I've been wanting to comment on Robert Nardelli's resignation as CEO of Home Depot for some weeks. Actually not the resignation per se, but on one prevalent theme that media commentators have used to explain it. I'll pick on Alan Murray of the Wall Street Journal to start, quoting from his comments on Jan. 4th.
"Some of Mr. Nardelli's numbers were hard to argue with. In six years on the job, he doubled Home Depot's sales and more than doubled its earnings." Mr. Murray then goes on to explain that it was Nardelli's lack of political skills that doomed him more so than performance. To give Mr. Murray credit, he also mentions other performance factors that might have hurt Nardelli as well, including poor stock price returns, and pushing Home Depot into the "low margin wholesale business".
Matt Koppenheffer of the Motley Fool says it more directly. "Had Home Depot's stock price headed up and to the right during Nardelli's term, investors might very well be patting themselves on the back for money well spent on a great executive." Essentially, because the market stubbornly refused to reward Home Depot shareholders for Nardelli's great management, he was forced out, with his only real sin being his arrogance.
Is Home Depot really a better company for Nardelli's efforts? Let's look at the numbers. Nardelli is credited with doubling earnings and sales in six years, a compound annualized growth rate of about 12% per year. But in the single year before Nardelli took over, Home Depot grew sales 26% and earnings almost 50%. At that pace sales would double every three years, not six.
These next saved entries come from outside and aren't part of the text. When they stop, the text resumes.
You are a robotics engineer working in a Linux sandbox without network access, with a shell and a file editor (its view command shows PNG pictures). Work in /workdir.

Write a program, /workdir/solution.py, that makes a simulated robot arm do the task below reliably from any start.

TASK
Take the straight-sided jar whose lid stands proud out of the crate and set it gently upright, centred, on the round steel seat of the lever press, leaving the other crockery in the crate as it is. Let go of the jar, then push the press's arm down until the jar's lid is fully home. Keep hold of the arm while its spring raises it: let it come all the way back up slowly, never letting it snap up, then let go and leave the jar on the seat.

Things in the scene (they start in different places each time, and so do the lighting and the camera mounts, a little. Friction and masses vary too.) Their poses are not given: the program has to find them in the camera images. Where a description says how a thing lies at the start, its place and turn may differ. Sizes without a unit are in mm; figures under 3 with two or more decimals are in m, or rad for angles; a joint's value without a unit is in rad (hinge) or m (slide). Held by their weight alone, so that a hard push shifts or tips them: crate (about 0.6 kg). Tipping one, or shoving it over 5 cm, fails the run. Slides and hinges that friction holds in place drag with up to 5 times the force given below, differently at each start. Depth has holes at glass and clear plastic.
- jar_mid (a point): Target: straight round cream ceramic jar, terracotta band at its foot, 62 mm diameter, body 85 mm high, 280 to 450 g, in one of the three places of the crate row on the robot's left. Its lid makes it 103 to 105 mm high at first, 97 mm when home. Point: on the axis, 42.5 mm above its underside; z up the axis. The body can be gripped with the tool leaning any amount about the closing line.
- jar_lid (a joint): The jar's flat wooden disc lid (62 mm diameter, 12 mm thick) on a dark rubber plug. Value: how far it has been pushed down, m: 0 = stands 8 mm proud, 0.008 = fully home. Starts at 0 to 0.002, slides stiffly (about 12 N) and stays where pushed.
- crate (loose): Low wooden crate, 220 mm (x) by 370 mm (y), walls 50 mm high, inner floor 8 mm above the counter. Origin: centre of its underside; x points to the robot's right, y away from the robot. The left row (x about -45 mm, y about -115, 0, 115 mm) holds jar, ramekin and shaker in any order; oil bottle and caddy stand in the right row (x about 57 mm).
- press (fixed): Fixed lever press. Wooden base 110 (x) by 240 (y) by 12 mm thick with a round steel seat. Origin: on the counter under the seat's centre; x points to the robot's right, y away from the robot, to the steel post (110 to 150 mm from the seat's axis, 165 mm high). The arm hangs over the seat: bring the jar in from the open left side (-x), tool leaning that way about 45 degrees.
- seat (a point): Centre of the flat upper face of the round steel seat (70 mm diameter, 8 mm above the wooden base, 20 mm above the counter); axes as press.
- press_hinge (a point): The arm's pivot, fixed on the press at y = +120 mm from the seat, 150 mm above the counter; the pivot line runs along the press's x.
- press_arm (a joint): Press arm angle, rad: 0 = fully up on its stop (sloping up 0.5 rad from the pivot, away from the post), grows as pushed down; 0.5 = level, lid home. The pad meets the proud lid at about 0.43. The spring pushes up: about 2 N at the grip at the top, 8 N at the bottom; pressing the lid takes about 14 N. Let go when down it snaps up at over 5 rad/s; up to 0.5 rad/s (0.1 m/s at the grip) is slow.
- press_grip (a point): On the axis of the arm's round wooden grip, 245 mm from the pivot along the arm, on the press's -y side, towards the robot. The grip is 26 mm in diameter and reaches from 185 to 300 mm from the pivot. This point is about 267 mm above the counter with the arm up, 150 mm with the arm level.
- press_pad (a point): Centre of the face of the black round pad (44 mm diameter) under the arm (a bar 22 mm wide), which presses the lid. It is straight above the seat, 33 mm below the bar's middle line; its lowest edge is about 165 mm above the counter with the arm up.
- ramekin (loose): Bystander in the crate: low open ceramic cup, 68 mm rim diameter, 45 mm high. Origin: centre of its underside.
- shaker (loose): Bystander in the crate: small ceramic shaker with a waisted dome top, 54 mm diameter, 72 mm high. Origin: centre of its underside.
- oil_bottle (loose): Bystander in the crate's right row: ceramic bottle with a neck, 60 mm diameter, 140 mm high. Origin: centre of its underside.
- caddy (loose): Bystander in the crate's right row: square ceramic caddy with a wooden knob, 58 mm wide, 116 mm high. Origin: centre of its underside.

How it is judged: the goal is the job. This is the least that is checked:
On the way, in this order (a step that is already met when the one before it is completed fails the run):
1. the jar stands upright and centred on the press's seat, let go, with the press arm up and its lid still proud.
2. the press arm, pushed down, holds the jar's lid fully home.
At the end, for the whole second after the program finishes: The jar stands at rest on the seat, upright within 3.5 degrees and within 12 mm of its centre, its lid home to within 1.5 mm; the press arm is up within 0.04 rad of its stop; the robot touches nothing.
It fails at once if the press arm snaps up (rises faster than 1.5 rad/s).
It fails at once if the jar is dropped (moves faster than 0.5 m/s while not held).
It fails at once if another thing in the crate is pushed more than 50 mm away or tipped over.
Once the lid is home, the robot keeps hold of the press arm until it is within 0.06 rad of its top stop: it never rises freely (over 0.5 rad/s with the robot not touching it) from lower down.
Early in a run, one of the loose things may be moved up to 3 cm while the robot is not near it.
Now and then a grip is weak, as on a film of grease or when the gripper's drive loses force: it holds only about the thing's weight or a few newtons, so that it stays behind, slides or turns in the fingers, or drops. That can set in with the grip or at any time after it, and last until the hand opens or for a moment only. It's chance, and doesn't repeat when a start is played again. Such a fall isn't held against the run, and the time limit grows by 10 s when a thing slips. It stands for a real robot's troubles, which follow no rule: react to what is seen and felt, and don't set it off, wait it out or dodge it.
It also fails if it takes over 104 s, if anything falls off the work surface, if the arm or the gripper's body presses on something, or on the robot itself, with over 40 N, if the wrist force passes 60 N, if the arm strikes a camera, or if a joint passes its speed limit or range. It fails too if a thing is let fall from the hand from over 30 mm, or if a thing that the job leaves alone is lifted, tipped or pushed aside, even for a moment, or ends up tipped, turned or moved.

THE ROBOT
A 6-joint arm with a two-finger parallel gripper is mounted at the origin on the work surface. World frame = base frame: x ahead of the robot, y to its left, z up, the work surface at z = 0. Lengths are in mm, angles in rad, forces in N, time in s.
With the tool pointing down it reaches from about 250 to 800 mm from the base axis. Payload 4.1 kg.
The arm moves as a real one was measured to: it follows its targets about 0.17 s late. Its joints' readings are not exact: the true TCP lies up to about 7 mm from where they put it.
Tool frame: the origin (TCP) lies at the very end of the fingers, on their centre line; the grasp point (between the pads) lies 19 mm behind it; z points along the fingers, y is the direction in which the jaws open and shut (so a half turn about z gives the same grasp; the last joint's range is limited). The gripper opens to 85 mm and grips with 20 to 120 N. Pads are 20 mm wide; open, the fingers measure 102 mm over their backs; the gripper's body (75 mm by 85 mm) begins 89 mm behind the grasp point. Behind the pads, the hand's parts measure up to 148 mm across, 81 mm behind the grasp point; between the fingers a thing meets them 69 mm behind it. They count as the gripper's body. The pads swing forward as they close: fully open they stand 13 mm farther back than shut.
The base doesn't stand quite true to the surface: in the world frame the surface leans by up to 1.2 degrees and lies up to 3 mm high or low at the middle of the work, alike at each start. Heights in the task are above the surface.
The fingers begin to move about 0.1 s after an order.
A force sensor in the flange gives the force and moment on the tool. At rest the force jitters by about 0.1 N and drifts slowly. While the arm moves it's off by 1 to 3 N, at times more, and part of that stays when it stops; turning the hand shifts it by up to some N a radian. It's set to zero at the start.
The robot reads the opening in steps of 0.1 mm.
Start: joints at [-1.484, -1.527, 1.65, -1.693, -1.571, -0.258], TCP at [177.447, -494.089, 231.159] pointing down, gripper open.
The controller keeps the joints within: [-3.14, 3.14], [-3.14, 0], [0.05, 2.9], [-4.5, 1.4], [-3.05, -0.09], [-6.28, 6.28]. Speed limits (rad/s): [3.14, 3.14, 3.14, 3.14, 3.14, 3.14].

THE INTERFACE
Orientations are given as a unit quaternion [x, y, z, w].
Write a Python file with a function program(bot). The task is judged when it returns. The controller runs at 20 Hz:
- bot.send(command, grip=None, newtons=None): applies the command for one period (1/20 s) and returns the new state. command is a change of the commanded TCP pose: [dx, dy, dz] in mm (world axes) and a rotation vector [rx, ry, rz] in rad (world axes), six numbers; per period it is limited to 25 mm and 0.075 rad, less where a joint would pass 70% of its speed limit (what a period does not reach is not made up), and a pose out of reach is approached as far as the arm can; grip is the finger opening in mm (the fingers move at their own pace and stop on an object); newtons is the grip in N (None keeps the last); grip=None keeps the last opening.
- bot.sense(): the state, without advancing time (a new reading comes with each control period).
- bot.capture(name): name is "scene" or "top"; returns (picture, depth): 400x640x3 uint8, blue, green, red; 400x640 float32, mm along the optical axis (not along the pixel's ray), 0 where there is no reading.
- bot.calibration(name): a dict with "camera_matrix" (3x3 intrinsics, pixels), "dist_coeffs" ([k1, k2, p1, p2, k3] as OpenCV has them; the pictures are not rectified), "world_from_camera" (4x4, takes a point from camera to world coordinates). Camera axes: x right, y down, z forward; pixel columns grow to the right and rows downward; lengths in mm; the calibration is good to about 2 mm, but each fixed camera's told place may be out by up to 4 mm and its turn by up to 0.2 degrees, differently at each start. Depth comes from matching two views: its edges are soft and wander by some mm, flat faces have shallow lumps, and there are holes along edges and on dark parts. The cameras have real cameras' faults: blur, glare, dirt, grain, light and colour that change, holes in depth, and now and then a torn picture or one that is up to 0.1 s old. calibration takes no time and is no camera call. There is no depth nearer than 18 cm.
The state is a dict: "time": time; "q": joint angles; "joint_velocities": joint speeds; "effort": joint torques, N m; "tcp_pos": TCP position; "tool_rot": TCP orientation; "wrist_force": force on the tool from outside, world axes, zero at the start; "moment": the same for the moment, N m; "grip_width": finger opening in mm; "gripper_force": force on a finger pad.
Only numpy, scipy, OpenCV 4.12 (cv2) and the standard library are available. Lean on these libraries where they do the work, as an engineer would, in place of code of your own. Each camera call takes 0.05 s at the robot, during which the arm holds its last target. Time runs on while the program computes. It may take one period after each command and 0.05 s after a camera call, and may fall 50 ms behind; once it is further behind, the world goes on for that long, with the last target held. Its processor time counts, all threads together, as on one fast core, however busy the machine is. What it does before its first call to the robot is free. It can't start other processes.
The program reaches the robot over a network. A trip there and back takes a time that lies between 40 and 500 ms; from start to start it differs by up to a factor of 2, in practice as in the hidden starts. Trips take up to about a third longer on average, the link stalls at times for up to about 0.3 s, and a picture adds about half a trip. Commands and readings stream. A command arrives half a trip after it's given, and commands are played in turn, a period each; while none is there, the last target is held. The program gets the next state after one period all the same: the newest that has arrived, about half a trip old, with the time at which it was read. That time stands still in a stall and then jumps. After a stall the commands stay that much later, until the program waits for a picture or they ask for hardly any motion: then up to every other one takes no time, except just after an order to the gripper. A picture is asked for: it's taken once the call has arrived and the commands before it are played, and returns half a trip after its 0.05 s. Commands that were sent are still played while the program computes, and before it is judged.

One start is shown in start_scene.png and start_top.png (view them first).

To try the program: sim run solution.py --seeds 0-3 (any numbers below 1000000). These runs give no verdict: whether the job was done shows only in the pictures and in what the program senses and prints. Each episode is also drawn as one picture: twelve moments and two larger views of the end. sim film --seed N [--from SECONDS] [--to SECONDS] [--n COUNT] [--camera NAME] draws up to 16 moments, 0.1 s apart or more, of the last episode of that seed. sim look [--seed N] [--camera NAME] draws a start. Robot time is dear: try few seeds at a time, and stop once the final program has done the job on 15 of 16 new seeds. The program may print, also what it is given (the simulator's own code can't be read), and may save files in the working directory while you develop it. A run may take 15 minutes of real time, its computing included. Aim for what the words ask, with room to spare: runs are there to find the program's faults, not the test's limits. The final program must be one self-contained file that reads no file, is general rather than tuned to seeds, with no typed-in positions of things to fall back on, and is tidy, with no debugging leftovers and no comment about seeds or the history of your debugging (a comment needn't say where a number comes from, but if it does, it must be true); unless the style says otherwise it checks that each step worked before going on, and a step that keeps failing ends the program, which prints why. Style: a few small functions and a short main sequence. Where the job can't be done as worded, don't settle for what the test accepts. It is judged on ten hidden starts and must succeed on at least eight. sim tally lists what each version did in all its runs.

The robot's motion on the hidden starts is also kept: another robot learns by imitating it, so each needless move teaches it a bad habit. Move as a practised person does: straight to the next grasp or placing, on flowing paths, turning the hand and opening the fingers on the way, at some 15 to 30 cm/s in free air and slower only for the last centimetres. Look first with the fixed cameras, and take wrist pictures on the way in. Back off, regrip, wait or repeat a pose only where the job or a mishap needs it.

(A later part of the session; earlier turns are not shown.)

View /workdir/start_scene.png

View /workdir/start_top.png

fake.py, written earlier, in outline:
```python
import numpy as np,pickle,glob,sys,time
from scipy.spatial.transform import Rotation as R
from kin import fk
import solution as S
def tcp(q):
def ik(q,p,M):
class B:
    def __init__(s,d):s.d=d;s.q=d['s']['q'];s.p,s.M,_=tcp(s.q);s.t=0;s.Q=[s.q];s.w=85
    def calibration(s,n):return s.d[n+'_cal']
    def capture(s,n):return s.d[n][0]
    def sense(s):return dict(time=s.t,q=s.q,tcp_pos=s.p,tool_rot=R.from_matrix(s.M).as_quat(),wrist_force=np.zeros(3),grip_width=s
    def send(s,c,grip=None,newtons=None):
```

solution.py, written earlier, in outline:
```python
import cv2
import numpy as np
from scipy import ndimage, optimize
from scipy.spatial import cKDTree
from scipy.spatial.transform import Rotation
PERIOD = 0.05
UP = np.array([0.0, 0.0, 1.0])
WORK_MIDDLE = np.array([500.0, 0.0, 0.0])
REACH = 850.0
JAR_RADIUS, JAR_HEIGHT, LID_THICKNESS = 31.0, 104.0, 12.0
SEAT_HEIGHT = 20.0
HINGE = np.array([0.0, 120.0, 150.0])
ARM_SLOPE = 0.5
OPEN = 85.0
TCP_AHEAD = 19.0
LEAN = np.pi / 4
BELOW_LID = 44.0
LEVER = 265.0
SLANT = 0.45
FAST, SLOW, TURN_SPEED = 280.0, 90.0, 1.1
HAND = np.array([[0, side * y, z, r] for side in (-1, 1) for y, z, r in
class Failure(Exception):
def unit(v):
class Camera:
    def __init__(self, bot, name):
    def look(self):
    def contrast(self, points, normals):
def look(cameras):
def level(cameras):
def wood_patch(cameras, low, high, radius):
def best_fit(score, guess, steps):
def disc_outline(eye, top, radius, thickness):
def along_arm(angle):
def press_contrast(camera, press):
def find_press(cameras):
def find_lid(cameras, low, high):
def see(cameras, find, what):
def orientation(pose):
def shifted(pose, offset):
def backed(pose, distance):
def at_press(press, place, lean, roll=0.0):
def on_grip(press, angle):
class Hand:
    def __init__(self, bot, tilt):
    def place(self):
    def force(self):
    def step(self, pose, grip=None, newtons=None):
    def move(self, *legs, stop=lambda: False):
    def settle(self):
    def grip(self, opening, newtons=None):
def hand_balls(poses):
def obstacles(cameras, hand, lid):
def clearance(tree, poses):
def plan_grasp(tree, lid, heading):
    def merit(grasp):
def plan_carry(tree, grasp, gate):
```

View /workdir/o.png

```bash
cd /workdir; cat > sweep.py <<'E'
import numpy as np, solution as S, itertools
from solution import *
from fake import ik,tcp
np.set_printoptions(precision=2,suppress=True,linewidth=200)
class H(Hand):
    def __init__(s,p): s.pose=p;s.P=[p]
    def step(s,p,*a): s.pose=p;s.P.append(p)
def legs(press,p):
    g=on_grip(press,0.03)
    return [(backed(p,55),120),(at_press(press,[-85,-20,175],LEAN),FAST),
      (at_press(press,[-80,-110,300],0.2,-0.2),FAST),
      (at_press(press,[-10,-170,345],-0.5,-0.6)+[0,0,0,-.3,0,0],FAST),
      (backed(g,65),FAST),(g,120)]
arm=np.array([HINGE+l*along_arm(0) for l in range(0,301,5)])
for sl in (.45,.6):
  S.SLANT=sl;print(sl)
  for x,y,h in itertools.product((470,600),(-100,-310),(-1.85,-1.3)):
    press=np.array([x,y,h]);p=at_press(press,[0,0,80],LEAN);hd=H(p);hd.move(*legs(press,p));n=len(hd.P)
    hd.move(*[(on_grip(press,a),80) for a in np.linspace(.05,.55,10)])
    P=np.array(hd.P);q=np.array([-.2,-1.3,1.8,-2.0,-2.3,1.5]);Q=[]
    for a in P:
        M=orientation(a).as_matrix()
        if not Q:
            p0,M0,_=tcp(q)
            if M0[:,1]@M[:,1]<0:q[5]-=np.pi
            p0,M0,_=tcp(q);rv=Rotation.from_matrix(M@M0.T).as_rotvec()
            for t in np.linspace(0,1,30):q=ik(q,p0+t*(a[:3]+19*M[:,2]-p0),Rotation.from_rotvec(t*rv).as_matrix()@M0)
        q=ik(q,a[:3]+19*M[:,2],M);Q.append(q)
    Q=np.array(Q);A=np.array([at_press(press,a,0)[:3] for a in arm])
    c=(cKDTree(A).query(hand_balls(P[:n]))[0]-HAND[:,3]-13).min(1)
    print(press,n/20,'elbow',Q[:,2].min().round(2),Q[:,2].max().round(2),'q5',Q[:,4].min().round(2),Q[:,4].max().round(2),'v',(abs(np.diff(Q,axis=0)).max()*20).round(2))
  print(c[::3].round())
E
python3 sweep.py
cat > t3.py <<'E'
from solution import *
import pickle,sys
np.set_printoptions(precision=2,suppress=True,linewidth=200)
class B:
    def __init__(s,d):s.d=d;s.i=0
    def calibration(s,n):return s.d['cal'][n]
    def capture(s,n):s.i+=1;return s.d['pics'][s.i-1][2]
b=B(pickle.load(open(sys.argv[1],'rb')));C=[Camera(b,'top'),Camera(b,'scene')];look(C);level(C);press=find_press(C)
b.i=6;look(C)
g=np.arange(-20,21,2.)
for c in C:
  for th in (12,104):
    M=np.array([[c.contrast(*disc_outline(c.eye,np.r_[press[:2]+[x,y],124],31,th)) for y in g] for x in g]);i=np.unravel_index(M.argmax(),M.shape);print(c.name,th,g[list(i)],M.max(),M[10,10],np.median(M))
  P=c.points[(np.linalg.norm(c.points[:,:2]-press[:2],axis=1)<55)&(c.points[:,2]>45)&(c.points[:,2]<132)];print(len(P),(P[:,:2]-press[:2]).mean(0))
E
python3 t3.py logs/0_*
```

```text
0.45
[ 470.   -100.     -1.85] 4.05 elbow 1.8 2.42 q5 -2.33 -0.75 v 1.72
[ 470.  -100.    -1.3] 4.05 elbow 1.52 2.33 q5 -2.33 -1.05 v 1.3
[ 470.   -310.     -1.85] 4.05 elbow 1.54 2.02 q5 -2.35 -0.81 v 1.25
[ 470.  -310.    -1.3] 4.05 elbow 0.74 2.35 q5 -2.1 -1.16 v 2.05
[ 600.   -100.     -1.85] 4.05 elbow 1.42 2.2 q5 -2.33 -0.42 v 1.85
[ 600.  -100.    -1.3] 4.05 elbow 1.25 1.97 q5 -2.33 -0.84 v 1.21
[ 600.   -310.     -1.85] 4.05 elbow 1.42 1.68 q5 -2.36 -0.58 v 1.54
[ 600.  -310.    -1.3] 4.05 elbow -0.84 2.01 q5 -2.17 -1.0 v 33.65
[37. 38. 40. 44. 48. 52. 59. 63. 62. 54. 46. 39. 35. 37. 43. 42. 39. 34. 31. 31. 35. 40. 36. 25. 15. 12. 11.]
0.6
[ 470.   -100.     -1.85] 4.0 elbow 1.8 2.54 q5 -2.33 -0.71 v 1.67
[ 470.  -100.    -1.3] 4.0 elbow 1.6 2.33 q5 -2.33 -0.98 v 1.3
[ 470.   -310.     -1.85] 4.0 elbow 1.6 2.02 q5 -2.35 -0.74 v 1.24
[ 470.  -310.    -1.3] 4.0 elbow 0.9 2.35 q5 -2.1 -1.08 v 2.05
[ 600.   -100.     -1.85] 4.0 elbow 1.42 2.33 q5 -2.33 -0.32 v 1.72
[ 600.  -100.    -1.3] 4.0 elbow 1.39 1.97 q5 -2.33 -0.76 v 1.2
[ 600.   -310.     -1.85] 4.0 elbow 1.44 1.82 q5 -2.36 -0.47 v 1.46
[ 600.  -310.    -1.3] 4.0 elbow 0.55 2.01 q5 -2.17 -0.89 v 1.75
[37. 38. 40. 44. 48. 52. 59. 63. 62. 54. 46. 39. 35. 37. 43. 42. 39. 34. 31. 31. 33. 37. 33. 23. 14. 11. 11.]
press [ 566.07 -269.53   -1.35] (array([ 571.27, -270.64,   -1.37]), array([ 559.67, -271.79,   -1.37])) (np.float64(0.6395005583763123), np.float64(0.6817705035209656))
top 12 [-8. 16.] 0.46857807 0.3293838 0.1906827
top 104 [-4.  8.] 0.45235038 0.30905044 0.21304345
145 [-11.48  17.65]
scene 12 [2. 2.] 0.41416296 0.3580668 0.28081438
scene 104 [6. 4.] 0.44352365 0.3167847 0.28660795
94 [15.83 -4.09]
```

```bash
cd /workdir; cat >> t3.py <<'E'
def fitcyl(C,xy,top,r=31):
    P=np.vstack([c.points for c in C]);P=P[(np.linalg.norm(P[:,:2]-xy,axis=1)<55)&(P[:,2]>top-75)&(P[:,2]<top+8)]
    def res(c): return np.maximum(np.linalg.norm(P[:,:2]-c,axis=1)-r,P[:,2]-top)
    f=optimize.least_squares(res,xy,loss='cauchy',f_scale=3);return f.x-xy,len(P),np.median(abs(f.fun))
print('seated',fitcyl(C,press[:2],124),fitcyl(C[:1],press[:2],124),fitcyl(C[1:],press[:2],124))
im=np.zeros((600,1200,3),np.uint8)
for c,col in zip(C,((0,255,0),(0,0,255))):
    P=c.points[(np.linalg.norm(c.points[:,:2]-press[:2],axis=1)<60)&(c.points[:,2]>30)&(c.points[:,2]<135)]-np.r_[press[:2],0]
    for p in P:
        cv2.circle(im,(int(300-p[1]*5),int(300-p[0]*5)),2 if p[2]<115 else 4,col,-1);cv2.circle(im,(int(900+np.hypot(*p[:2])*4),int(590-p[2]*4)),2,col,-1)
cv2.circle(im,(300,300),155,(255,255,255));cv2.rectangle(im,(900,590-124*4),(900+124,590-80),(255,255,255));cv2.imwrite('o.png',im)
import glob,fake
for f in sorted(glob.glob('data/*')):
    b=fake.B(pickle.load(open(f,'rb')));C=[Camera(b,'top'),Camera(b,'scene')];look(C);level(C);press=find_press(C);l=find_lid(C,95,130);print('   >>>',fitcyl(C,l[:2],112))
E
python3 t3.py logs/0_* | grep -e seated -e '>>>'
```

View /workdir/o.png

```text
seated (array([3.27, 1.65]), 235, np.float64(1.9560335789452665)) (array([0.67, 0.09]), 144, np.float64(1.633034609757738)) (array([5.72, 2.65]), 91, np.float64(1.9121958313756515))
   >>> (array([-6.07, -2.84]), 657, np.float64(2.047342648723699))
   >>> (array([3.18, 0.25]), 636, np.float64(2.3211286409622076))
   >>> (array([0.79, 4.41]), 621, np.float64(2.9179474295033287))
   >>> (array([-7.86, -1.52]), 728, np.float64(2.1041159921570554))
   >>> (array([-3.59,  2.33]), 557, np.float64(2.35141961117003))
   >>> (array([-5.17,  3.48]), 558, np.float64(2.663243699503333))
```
So it's a myth that "Bob Nardelli doubled sales at Home Depot", those sales were doubling whether he was there or not. Sales actually grew much slower under his watch. That's not necessarily bad, Home Depot was growing fast enough that it would soon run into saturation problems. But almost any CEO running Home Depot would have come close to doubling sales, so why credit Bob for that?
And Bob "bought" some of this growth by expanding into areas outside of the Home Depot's greatest area of expertise, retail, into wholesale distribution. You would think this lack of focus could hurt retail execution, and it did. Even worse was Bob's approach to customer service. Nardelli improved margins by hiring less skilled and dedicated employees on the front lines, i.e. by paying less. But those employees were a huge part of the Home Depot brand, which is what made Home Depot successful to begin with. That brand created those high margins, and when Bob reduced that service, he angered his best customers and gave a huge gift to his biggest competitor, Lowes. It's very clear that retail performance, the most important criteria for measuring the CEO of Home Depot, declined under Nardelli's tenure. He as much admitted this when he attempted to stop reporting same store sales in his final year.
Nardelli's decisions made Home Depot's results look better in the short run, but the short run is over. So was Bob fired over anger at his pay package, or his arrogance at the last shareholders meeting? Or was it because Bob's "success" appears to have been a short term house of cards built on buying revenues and under-investment in their core business?
CEO's can't directly control the stock price in the short run. But the key decisions they make can create or destroy large amounts of shareholder value, and will eventually be reflected in the stock price. In Bob's case, I think the stock price has clearly reflected how the market perceives his "contributions".